C'est donc assez contente qu'elle arriva en ville, mais son voyage n'était pas encore terminé pour autant. Il faisait même que commencer, car Sakuya n'était pas venu ici par hasard. La jeune femme était venue voir de plus près ce pays qui était fier d'annoncer que s'il y avait une nouvelle guerre, il serait les premiers à verser le sang pour l'honneur du pays. L'hybride avait beaucoup de mal avec ce concept et c'était pour ça qu'elle avait fait tout ce chemin.

Elle avait entendu lors de ses voyages que pour gagner une guerre, il fallait des soldats, de l'infanterie et une histoire bizarre de canon. Sakuya pouvait comprendre qu'on pouvait croire en une cause, mais elle ne comprenait pas pourquoi des jeunes de son âge étaient près à donner jusqu'à leur vie pour cela.

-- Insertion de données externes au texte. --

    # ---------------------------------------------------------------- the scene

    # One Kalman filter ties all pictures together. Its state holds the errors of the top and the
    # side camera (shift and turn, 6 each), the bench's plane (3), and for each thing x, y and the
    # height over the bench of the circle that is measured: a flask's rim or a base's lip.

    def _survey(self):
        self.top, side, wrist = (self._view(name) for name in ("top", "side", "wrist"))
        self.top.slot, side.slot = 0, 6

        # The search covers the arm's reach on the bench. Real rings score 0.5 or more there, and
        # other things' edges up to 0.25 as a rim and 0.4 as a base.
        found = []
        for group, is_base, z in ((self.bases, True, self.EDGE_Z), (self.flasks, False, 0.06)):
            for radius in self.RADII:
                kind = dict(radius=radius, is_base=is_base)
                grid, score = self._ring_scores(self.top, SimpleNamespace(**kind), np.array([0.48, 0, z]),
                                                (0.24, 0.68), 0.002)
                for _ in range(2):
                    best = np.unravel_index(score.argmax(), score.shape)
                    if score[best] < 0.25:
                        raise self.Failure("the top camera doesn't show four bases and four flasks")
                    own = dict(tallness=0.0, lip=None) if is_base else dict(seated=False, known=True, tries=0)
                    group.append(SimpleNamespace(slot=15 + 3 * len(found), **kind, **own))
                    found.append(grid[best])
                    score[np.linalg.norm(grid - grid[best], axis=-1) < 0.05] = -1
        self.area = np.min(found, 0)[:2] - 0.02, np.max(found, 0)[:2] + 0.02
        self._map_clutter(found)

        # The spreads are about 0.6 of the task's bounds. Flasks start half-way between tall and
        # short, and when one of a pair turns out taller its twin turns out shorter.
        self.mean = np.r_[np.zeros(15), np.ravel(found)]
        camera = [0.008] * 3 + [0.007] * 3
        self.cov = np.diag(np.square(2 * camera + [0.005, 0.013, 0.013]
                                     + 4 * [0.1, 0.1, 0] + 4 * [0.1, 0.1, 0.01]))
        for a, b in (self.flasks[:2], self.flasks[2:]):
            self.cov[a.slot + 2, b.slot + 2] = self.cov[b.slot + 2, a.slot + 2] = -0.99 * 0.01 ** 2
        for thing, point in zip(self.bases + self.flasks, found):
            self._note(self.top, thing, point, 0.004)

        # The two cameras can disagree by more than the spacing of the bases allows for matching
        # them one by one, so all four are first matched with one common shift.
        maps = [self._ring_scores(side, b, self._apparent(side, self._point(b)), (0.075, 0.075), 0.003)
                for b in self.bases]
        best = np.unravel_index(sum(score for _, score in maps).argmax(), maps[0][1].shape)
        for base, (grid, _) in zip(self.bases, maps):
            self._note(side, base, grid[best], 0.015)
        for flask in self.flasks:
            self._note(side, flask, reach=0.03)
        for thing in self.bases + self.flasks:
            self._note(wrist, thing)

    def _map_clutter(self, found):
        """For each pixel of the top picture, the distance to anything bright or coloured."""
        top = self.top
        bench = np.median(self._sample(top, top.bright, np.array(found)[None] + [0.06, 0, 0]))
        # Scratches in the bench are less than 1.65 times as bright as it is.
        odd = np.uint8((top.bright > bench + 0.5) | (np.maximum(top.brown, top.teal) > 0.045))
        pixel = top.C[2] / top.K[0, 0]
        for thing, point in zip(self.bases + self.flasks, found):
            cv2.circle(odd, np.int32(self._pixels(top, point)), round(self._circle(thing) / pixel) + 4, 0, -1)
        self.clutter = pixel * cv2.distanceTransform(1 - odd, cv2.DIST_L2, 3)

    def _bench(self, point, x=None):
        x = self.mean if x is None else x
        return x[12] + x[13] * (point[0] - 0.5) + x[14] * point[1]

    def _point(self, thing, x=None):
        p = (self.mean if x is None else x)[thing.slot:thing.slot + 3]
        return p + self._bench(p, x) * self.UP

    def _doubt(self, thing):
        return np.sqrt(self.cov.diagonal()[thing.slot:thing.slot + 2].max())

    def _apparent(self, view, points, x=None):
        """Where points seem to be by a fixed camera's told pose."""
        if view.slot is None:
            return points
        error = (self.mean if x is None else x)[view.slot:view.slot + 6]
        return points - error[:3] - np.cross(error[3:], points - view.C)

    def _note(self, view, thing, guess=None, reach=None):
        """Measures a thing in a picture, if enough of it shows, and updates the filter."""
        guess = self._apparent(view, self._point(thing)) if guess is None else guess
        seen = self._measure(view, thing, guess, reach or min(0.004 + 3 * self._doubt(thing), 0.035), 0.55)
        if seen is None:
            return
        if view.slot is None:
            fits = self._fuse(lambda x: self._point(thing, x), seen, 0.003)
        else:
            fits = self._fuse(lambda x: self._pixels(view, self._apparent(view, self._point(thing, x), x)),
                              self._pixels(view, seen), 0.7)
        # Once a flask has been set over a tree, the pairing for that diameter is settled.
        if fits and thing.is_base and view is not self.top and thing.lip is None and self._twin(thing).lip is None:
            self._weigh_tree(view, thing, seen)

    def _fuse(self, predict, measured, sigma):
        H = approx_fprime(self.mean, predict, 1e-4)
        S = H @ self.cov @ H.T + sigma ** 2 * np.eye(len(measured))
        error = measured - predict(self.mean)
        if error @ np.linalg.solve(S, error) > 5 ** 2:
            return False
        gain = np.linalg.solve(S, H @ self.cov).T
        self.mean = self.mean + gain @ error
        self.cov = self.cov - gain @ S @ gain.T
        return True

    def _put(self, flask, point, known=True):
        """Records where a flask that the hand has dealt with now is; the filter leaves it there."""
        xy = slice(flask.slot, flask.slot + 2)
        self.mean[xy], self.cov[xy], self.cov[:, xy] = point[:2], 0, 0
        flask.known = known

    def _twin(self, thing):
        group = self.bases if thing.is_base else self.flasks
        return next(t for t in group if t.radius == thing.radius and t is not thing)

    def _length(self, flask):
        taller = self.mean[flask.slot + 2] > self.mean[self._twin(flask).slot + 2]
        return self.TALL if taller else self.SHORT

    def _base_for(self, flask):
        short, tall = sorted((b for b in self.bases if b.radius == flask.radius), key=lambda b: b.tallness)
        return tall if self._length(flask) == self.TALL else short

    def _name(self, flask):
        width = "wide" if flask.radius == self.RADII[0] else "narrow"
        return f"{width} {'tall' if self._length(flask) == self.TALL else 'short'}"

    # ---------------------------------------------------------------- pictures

La dragonne était venue inspecté cette école militaire qui préparait les soldats de demain en se demandant quel type de court on pouvait bien donner à cette jeunesse si influençable.

À son arrivée en ville, la jeune femme fut impressionnée par la taille des battisses et par l'aspect imposant qu’apportait la ville. Pas de doute, ici, on avait des choses à se prouver et ça devait sûrement servir à quelques choses la disposition des rues et des maisons. Cette ville donnait une impression de puissance, d'opulence, mais également de renfermer.

Alors qu'elle observait un peu les alentours, la demoiselle se fit interpeller par un homme d'un âge assez mur. Il était placé derrière un petit étalage monté à la va-vite et d'un aspect clairement douteux. Personne au monde ne penserait qu'il s’agissait d'une boutique enfin d'une vraie boutique car c'était trop minable. Personne sauf la bluette bien sûr.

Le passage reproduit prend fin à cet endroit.